Based primarily on the Massachusetts Consumer Protection Act, we recommend a form of notice and opportunity to cure. In our report, it is tied to the exercise of a proposed “right to recourse,” but it could be adopted as an independent provision. This statute requires that a plaintiff first give the relevant business a 30-day notice of the claim and attest to the notice and failure to act before bringing a lawsuit for unfair or deceptive acts or practices. Requiring individuals to pursue the right to recourse would give them a simple way to resolve claims, while also allowing covered entities a chance to head off litigation. We note that there should be an exception for situations, such as stalking, that present a risk of physical injury or other irreparable harm if an individual must wait for a response to the recourse request.

While we do not think a privacy law should be encumbered with so dramatic a change in the American allocation of litigation costs as to shift costs and attorney’s fees to the losing party, we do incorporate a modest fee-shifting provision that is consistent with well-accepted American law. It is modeled on offers of judgments in Rule 68 of the Federal Rules of Civil Procedure, which permits a civil defendant to make an offer that, if accepted, can be converted into a judgment against the defendant; if rejected, however, it can shift liability for litigation costs if the plaintiff fails to recover more than the offer. Based on this model, we propose that a covered entity responding to a request for recourse be able to offer money, and that this offer function like a Rule 68 offer if a plaintiff eventually recovers less than the amount of the offer. Like Rule 68, this would serve to promote the settlement of claims.

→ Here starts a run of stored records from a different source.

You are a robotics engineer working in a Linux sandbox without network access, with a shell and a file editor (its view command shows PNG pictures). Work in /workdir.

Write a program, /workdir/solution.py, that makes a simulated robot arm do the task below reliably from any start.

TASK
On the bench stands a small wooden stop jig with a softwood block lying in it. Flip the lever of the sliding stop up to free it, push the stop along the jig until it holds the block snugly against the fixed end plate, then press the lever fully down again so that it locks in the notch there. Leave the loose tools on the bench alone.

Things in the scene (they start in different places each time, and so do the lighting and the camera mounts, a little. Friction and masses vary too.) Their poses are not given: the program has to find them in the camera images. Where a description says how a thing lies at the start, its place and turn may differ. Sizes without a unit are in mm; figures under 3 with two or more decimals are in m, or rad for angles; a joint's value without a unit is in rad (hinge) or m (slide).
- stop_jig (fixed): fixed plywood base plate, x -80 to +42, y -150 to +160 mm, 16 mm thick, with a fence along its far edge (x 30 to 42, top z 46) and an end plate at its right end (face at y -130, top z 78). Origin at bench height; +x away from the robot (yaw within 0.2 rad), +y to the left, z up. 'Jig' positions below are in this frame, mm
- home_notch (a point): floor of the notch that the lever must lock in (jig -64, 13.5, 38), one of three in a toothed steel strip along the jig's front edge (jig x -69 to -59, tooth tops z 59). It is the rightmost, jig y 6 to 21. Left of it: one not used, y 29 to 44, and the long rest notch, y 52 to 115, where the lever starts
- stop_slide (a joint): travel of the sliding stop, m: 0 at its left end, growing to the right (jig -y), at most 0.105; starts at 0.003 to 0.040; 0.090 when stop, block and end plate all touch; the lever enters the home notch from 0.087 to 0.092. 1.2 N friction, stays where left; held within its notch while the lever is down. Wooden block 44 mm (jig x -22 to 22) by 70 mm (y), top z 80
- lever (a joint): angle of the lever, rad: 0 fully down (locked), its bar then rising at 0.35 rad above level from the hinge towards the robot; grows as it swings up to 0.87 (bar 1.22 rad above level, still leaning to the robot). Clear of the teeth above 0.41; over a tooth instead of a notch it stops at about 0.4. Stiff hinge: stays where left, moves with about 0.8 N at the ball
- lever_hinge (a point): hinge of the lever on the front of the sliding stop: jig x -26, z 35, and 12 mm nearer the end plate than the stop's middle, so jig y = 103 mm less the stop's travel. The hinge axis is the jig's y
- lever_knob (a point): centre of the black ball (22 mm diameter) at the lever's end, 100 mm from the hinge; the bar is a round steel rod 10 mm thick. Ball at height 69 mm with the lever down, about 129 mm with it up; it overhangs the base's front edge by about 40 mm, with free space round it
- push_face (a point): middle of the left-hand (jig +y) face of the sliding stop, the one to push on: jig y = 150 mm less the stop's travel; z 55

Existing federal law also suggests ways to allow class actions while addressing some of industry’s concerns about such cases. The Private Securities Litigation Reform Act of 1995 (PSLRA) establishes additional pleading requirements for securities litigation that serve to hold discovery at bay until a class is approved. It also spells out procedures for selecting a lead plaintiff among class representatives and outlines the class benefits and expected fees in class settlements. These procedures can be adapted to privacy litigation, leaving out some provisions that are sui generis to securities cases. Since the PSLRA refers to Rule 23 of the Federal Rules of Civil Procedure—which governs class actions—we think such a provision in privacy legislation would need to give the federal courts exclusive jurisdiction over class actions; overlaying it onto state procedures could prove excessively complicated.

In a similar vein, we recommend that the federal right of action be the exclusive remedy for the actions complained of in all private lawsuits. This would preclude appending more expansive state claims into the federal case, and would force an election of remedies and prevent bypass of the damage limits under federal law on the basis of state claims.

A Path Forward?

Barring a radical change in the makeup of Congress, the issue of private right of action in federal privacy legislation is unlikely to be resolved with an either-or outcome. As a result, enacting comprehensive baseline legislation will require choices. Given the options for tailoring a private right of action, such choices probably would resemble what we suggest here.